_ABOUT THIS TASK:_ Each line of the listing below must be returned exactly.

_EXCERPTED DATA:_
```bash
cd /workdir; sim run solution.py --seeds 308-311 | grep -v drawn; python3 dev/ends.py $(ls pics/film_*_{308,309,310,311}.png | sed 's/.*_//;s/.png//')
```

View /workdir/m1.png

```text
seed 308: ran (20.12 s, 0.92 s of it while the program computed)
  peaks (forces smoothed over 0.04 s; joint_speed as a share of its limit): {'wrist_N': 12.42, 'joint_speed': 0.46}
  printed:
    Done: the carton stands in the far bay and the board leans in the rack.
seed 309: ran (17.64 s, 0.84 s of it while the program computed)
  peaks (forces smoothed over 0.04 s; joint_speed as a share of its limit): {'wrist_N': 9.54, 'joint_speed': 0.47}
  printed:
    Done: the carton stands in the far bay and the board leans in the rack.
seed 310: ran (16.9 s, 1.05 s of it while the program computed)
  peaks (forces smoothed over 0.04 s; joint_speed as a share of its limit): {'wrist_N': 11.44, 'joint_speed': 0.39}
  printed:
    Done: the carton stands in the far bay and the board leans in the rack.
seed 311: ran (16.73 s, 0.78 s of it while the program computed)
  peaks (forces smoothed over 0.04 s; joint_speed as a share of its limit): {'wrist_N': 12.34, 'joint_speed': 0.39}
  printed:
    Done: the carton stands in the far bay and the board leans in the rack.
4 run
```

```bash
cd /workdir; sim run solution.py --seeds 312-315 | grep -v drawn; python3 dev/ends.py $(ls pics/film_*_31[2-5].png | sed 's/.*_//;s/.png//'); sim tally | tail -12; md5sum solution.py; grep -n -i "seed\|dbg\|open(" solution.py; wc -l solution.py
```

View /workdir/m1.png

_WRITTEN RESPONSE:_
```bash
cd /workdir; sim run solution.py --seeds 308-311 | grep -v drawn; python3 dev/ends.py $(ls pics/film_*_{308,309,310,311}.png | sed 's/.*_//;s/.png//')
```

View /workdir/m1.png

```text
seed 308: ran (20.12 s, 0.92 s of it while the program computed)
  peaks (forces smoothed over 0.04 s; joint_speed as a share of its limit): {'wrist_N': 12.42, 'joint_speed': 0.46}
  printed:
    Done: the carton stands in the far bay and the board leans in the rack.
seed 309: ran (17.64 s, 0.84 s of it while the program computed)
  peaks (forces smoothed over 0.04 s; joint_speed as a share of its limit): {'wrist_N': 9.54, 'joint_speed': 0.47}
  printed:
    Done: the carton stands in the far bay and the board leans in the rack.
seed 310: ran (16.9 s, 1.05 s of it while the program computed)
  peaks (forces smoothed over 0.04 s; joint_speed as a share of its limit): {'wrist_N': 11.44, 'joint_speed': 0.39}
  printed:
    Done: the carton stands in the far bay and the board leans in the rack.
seed 311: ran (16.73 s, 0.78 s of it while the program computed)
  peaks (forces smoothed over 0.04 s; joint_speed as a share of its limit): {'wrist_N': 12.34, 'joint_speed': 0.39}
  printed:
    Done: the carton stands in the far bay and the board leans in the rack.
4 run
```

```bash
cd /workdir; sim run solution.py --seeds 312-315 | grep -v drawn; python3 dev/ends.py $(ls pics/film_*_31[2-5].png | sed 's/.*_//;s/.png//'); sim tally | tail -12; md5sum solution.py; grep -n -i "seed\|dbg\|open(" solution.py; wc -l solution.py
```

View /workdir/m1.png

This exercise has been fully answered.